ACLU Now Sides With Government Against First Amendment Rights

Jarrett Stepman /

The American Civil Liberties Union is a leftist organization, not one that defends free speech.

That’s what was revealed in an op-ed by David Cole, the ACLU’s legal director, published Monday in The New York Times in reference to the Supreme Court case called 303 Creative LLC v. Elenis.

In July 2021, the 10th U.S. Circuit Court of Appeals ruled that Colorado’s Anti-Discrimination Act required graphic designer Lorie Smith, towner of 303 Creative, to create custom websites celebrating same-sex marriages–a stand that violates Smith’s Christian beliefs. The case made its way to the Supreme Court, which was scheduled to hear arguments Monday.

The ACLU’s op-ed in the Times begins reasonably enough:

Can an artist be compelled to create a website for an event she does not condone? That’s the question the Supreme Court has said it will take up on Monday, when it hears oral arguments in 303 Creative v. Elenis. The answer would seem to be obviously “no.”

The next sentence begins with “but,” a theme of this piece that both distorts the implications of the case and demonstrates how the ACLU’s commitment to free speech becomes tenuous when left-wing social values are at stake.

As the Washington Examiner’s commentary editor, Conn Carroll, wrote, the ACLU op-ed confuses the issue of 303 Creative v. Elenis, writing several times that it effectively is about whether a business can turn away a customer because of race, sexual orientation, or religion.

“The right question is whether someone who chooses to open a business to the public should have the right to turn away gay customers simply because the service she would provide them is ‘expressive’ or ‘artistic,’” the ACLU’s Cole writes, and makes a similar statement two more times.

“Cole’s mistake in all three paragraphs is the same mistake Justice Sonia Sotomayor made in the Masterpiece Cakeshop case,” Carroll wrote, referring to the 2018 Supreme Court case involving Christian baker Jack Phillips, who refused to make a custom cake to celebrate a same-sex wedding.

Carrol added:

Cole and Sotomayor are falsely claiming in both cases that the artists being forced to speak are refusing to speak because of the identity of their customers. But that is just false. The customer’s identity has nothing to do with the content of the compelled speech.

Exactly. Despite how the ACLU is trying to frame this case, it isn’t about whether a business can refuse service based on a person’s identity. It’s about whether a public accommodations law may be used to compel a business owner to speak or not speak in a way that violates his or her religious beliefs.

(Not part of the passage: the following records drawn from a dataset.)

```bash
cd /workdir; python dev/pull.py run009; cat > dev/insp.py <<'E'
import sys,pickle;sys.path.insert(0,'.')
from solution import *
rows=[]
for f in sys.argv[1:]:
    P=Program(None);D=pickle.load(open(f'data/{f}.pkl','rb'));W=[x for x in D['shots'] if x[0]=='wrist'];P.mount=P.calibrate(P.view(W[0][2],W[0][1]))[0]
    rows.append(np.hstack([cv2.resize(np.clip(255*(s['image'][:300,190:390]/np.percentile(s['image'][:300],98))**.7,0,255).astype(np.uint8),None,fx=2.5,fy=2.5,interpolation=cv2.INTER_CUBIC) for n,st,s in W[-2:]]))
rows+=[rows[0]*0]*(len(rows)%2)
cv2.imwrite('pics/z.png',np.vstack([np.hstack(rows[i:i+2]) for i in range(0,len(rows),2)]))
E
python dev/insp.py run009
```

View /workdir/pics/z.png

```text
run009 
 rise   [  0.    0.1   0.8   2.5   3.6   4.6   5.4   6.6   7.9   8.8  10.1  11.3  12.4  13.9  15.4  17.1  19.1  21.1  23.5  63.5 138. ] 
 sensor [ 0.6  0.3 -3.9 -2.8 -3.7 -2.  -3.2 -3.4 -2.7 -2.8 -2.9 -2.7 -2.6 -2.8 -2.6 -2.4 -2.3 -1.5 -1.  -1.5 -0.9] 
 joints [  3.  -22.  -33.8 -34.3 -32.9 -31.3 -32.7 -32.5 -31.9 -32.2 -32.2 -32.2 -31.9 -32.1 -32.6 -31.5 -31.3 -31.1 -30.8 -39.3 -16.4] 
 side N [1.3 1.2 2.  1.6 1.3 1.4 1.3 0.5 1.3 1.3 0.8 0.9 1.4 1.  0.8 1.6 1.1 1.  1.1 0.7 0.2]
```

This is about the First Amendment, an issue about which the American Civil Liberties Union used to be more absolutist. In 1978, the ACLU defended the free speech rights of a neo-Nazi group to march through Skokie, a village adjoining Chicago where many Holocaust survivors lived.

That’s ancient history. It appears that the ACLU is fine with restricting the First Amendment when it clashes with the organization’s other views.

“The ACLU has been this nation’s leading defender of free speech for more than a century,” Cole writes in the Times. “We firmly believe that states cannot compel artists or anyone else to express messages with which they disagree.”

But,” he goes on, and the ACLU’s “buts” are doing a lot of work here, “we filed an amicus brief supporting Colorado in 303 Creative, and we defended the same law five years ago on behalf of the gay couple denied service by Masterpiece Cakeshop.”

So now the ACLU sides with the state against individuals to crush First Amendment rights. Quite a turnaround.